La contrada di Tecchiena di Alatri piange la morte di Remo Rossi, imprenditore titolare dell'omonima ferramenta situata lungo la Statale 155, nei pressi del semaforo della zona. 

L'uomo, 69 anni, sposato e con tre figlie, era ricoverato presso il policlinico Umberto I di Roma per alcuni seri problemi accusati poco tempo fa. Purtroppo, dalla serata di ieri il suo quadro clinico è progressivamente e pesantemente peggiorato. Sono subentrate alcune gravi complicazioni che nella tarda mattinata odierna, intorno alle 12.30, ne hanno causato il decesso. 

Remo Rossi era conosciutissimo a Tecchiena ma anche nei centri limitrofi, da tutti stimato e benvoluto. Grande lavoratore, amava la compagnia dei tanti amici con i quali trascorreva in allegria ore spensierate. Ma più di ogni cosa amava il suo lavoro e, ancora di più, la sua adorata e bellissima famiglia.

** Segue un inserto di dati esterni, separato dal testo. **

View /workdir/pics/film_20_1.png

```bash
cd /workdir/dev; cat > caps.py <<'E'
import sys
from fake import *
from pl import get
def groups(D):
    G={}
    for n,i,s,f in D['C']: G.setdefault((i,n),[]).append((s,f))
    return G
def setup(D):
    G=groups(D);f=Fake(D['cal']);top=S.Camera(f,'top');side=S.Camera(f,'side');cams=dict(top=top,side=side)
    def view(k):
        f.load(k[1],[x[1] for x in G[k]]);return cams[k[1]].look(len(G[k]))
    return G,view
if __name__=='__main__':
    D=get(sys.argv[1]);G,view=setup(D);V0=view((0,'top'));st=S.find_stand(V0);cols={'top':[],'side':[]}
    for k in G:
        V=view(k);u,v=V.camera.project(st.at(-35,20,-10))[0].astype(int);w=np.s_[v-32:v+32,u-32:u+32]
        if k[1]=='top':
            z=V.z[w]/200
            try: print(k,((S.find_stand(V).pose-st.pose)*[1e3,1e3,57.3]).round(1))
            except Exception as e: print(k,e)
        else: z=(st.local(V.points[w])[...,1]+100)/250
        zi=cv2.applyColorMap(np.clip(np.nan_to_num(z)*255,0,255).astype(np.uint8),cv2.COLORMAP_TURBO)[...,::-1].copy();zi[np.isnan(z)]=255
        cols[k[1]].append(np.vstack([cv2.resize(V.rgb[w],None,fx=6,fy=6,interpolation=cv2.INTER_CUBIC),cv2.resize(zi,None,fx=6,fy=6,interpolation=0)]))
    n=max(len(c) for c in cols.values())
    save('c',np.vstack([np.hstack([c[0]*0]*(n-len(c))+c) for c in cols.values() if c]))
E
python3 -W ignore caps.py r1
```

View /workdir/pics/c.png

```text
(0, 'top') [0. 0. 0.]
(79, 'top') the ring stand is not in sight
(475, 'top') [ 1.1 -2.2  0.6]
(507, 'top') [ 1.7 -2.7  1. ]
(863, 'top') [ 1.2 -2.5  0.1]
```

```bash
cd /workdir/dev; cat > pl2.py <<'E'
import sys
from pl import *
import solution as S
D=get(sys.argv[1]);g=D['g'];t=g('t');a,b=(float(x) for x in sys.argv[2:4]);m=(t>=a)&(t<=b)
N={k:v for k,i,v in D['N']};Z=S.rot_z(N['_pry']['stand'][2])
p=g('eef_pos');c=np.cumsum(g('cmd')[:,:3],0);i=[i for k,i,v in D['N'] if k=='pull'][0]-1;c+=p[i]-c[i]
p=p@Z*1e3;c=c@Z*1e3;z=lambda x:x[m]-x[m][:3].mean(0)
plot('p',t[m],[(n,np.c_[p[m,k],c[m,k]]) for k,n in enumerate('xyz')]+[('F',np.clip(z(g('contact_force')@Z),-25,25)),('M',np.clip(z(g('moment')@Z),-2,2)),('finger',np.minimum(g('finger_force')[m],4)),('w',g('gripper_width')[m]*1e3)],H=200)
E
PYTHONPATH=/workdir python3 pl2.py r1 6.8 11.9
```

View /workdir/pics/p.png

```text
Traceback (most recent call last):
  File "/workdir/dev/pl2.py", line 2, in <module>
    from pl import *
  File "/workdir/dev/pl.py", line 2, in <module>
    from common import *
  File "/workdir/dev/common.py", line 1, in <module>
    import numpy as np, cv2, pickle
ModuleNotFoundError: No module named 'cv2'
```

Appena diffusasi la notizia della sua morte, lo sgomento e il dolore sono calati come una cappa plumbea sull'intera e popolosa contrada di Tecchiena. Allo stesso modo, sulle bacheche dei profili Facebook delle sue tre figlie, dei generi e degli altri parenti, sono stati pubblicati centinaia di messaggi di condoglianze e di vicinanza alla famiglia. 

Particolarmente affranto Roberto Addesse, imprenditore di Tecchiena, molto vicino a Remo Rossi e a tutta la sua famiglia, che su Facebook ha scritto: "Troppo grande il dolore, stranamente non riesco a scrivere nulla... Riposa in pace gigante buono, ci mancherai ma per davvero".

I funerali dell'uomo non sono ancora stati fissati, ma con tutta probabilità dovrebbero svolgersi nella giornata di domenica presso la chiesa della Madonnina di Tecchiena.